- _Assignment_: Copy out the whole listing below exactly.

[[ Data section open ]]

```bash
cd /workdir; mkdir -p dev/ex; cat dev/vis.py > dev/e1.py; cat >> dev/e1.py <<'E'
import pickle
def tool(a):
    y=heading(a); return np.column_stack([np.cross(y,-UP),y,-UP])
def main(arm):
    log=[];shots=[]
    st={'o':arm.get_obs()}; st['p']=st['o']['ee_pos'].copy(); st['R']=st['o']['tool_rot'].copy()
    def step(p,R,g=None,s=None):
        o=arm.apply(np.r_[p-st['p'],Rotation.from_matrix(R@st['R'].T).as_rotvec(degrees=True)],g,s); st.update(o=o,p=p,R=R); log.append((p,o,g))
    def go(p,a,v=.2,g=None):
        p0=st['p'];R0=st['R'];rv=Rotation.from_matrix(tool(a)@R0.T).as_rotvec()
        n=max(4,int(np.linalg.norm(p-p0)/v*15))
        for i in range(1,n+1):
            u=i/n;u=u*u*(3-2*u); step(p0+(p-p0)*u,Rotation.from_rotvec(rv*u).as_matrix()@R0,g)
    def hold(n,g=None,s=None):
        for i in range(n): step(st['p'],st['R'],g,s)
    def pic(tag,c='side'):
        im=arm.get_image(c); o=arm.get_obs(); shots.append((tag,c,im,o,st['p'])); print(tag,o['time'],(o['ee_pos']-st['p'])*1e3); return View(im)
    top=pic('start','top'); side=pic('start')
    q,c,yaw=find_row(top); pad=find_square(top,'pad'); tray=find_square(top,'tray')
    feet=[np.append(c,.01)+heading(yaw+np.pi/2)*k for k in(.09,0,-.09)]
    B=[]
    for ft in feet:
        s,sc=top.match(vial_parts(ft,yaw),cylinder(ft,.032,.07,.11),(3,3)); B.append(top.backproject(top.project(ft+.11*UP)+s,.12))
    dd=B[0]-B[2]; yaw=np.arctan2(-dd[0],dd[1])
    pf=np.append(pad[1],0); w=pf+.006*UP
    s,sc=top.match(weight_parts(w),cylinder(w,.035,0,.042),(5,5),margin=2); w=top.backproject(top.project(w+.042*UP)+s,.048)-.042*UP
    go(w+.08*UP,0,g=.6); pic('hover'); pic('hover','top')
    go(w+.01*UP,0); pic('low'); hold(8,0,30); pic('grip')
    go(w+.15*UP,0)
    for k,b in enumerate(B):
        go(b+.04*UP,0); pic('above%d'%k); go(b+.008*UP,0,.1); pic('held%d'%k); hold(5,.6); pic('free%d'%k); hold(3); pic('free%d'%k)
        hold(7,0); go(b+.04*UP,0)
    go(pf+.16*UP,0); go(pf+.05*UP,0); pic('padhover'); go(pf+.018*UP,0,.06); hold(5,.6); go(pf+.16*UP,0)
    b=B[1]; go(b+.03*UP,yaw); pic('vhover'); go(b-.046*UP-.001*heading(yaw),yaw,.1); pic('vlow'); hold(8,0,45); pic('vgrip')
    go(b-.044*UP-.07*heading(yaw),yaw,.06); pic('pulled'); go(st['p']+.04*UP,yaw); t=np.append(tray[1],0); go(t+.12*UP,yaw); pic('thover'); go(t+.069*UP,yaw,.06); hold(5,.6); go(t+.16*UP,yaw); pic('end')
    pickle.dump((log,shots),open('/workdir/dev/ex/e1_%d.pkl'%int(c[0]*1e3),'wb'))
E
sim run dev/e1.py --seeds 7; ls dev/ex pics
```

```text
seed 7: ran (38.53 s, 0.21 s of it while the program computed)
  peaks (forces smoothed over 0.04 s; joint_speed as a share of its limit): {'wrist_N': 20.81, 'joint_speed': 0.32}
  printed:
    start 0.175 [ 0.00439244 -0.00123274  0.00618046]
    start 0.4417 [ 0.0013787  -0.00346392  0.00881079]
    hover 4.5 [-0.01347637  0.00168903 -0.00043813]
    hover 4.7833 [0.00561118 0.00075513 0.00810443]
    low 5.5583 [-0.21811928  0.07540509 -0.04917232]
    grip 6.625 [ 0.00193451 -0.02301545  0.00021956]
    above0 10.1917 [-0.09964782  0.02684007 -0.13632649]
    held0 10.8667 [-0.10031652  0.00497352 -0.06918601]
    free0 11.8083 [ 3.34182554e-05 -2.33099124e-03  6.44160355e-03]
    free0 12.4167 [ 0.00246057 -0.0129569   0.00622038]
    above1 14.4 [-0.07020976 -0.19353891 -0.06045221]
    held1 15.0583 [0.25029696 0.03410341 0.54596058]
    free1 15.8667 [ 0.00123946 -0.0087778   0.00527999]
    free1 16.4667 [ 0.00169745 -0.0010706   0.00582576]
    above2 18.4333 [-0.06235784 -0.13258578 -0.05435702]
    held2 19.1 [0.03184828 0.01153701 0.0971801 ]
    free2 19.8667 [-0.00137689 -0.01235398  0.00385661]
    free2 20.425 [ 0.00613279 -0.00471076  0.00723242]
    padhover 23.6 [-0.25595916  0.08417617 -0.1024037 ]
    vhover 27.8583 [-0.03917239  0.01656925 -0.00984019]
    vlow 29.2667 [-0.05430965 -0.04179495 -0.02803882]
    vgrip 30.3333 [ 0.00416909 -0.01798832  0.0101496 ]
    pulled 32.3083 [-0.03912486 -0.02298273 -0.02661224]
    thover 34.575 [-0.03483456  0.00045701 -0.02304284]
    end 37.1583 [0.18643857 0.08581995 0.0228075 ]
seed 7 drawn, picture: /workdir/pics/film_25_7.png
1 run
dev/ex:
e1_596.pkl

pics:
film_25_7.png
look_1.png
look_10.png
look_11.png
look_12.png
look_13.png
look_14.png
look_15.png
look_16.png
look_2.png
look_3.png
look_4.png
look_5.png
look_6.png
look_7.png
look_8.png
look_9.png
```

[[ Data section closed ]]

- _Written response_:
```bash
cd /workdir; mkdir -p dev/ex; cat dev/vis.py > dev/e1.py; cat >> dev/e1.py <<'E'
import pickle
def tool(a):
    y=heading(a); return np.column_stack([np.cross(y,-UP),y,-UP])
def main(arm):
    log=[];shots=[]
    st={'o':arm.get_obs()}; st['p']=st['o']['ee_pos'].copy(); st['R']=st['o']['tool_rot'].copy()
    def step(p,R,g=None,s=None):
        o=arm.apply(np.r_[p-st['p'],Rotation.from_matrix(R@st['R'].T).as_rotvec(degrees=True)],g,s); st.update(o=o,p=p,R=R); log.append((p,o,g))
    def go(p,a,v=.2,g=None):
        p0=st['p'];R0=st['R'];rv=Rotation.from_matrix(tool(a)@R0.T).as_rotvec()
        n=max(4,int(np.linalg.norm(p-p0)/v*15))
        for i in range(1,n+1):
            u=i/n;u=u*u*(3-2*u); step(p0+(p-p0)*u,Rotation.from_rotvec(rv*u).as_matrix()@R0,g)
    def hold(n,g=None,s=None):
        for i in range(n): step(st['p'],st['R'],g,s)
    def pic(tag,c='side'):
        im=arm.get_image(c); o=arm.get_obs(); shots.append((tag,c,im,o,st['p'])); print(tag,o['time'],(o['ee_pos']-st['p'])*1e3); return View(im)
    top=pic('start','top'); side=pic('start')
    q,c,yaw=find_row(top); pad=find_square(top,'pad'); tray=find_square(top,'tray')
    feet=[np.append(c,.01)+heading(yaw+np.pi/2)*k for k in(.09,0,-.09)]
    B=[]
    for ft in feet:
        s,sc=top.match(vial_parts(ft,yaw),cylinder(ft,.032,.07,.11),(3,3)); B.append(top.backproject(top.project(ft+.11*UP)+s,.12))
    dd=B[0]-B[2]; yaw=np.arctan2(-dd[0],dd[1])
    pf=np.append(pad[1],0); w=pf+.006*UP
    s,sc=top.match(weight_parts(w),cylinder(w,.035,0,.042),(5,5),margin=2); w=top.backproject(top.project(w+.042*UP)+s,.048)-.042*UP
    go(w+.08*UP,0,g=.6); pic('hover'); pic('hover','top')
    go(w+.01*UP,0); pic('low'); hold(8,0,30); pic('grip')
    go(w+.15*UP,0)
    for k,b in enumerate(B):
        go(b+.04*UP,0); pic('above%d'%k); go(b+.008*UP,0,.1); pic('held%d'%k); hold(5,.6); pic('free%d'%k); hold(3); pic('free%d'%k)
        hold(7,0); go(b+.04*UP,0)
    go(pf+.16*UP,0); go(pf+.05*UP,0); pic('padhover'); go(pf+.018*UP,0,.06); hold(5,.6); go(pf+.16*UP,0)
    b=B[1]; go(b+.03*UP,yaw); pic('vhover'); go(b-.046*UP-.001*heading(yaw),yaw,.1); pic('vlow'); hold(8,0,45); pic('vgrip')
    go(b-.044*UP-.07*heading(yaw),yaw,.06); pic('pulled'); go(st['p']+.04*UP,yaw); t=np.append(tray[1],0); go(t+.12*UP,yaw); pic('thover'); go(t+.069*UP,yaw,.06); hold(5,.6); go(t+.16*UP,yaw); pic('end')
    pickle.dump((log,shots),open('/workdir/dev/ex/e1_%d.pkl'%int(c[0]*1e3),'wb'))
E
sim run dev/e1.py --seeds 7; ls dev/ex pics
```

```text
seed 7: ran (38.53 s, 0.21 s of it while the program computed)
  peaks (forces smoothed over 0.04 s; joint_speed as a share of its limit): {'wrist_N': 20.81, 'joint_speed': 0.32}
  printed:
    start 0.175 [ 0.00439244 -0.00123274  0.00618046]
    start 0.4417 [ 0.0013787  -0.00346392  0.00881079]
    hover 4.5 [-0.01347637  0.00168903 -0.00043813]
    hover 4.7833 [0.00561118 0.00075513 0.00810443]
    low 5.5583 [-0.21811928  0.07540509 -0.04917232]
    grip 6.625 [ 0.00193451 -0.02301545  0.00021956]
    above0 10.1917 [-0.09964782  0.02684007 -0.13632649]
    held0 10.8667 [-0.10031652  0.00497352 -0.06918601]
    free0 11.8083 [ 3.34182554e-05 -2.33099124e-03  6.44160355e-03]
    free0 12.4167 [ 0.00246057 -0.0129569   0.00622038]
    above1 14.4 [-0.07020976 -0.19353891 -0.06045221]
    held1 15.0583 [0.25029696 0.03410341 0.54596058]
    free1 15.8667 [ 0.00123946 -0.0087778   0.00527999]
    free1 16.4667 [ 0.00169745 -0.0010706   0.00582576]
    above2 18.4333 [-0.06235784 -0.13258578 -0.05435702]
    held2 19.1 [0.03184828 0.01153701 0.0971801 ]
    free2 19.8667 [-0.00137689 -0.01235398  0.00385661]
    free2 20.425 [ 0.00613279 -0.00471076  0.00723242]
    padhover 23.6 [-0.25595916  0.08417617 -0.1024037 ]
    vhover 27.8583 [-0.03917239  0.01656925 -0.00984019]
    vlow 29.2667 [-0.05430965 -0.04179495 -0.02803882]
    vgrip 30.3333 [ 0.00416909 -0.01798832  0.0101496 ]
    pulled 32.3083 [-0.03912486 -0.02298273 -0.02661224]
    thover 34.575 [-0.03483456  0.00045701 -0.02304284]
    end 37.1583 [0.18643857 0.08581995 0.0228075 ]
seed 7 drawn, picture: /workdir/pics/film_25_7.png
1 run
dev/ex:
e1_596.pkl

pics:
film_25_7.png
look_1.png
look_10.png
look_11.png
look_12.png
look_13.png
look_14.png
look_15.png
look_16.png
look_2.png
look_3.png
look_4.png
look_5.png
look_6.png
look_7.png
look_8.png
look_9.png
```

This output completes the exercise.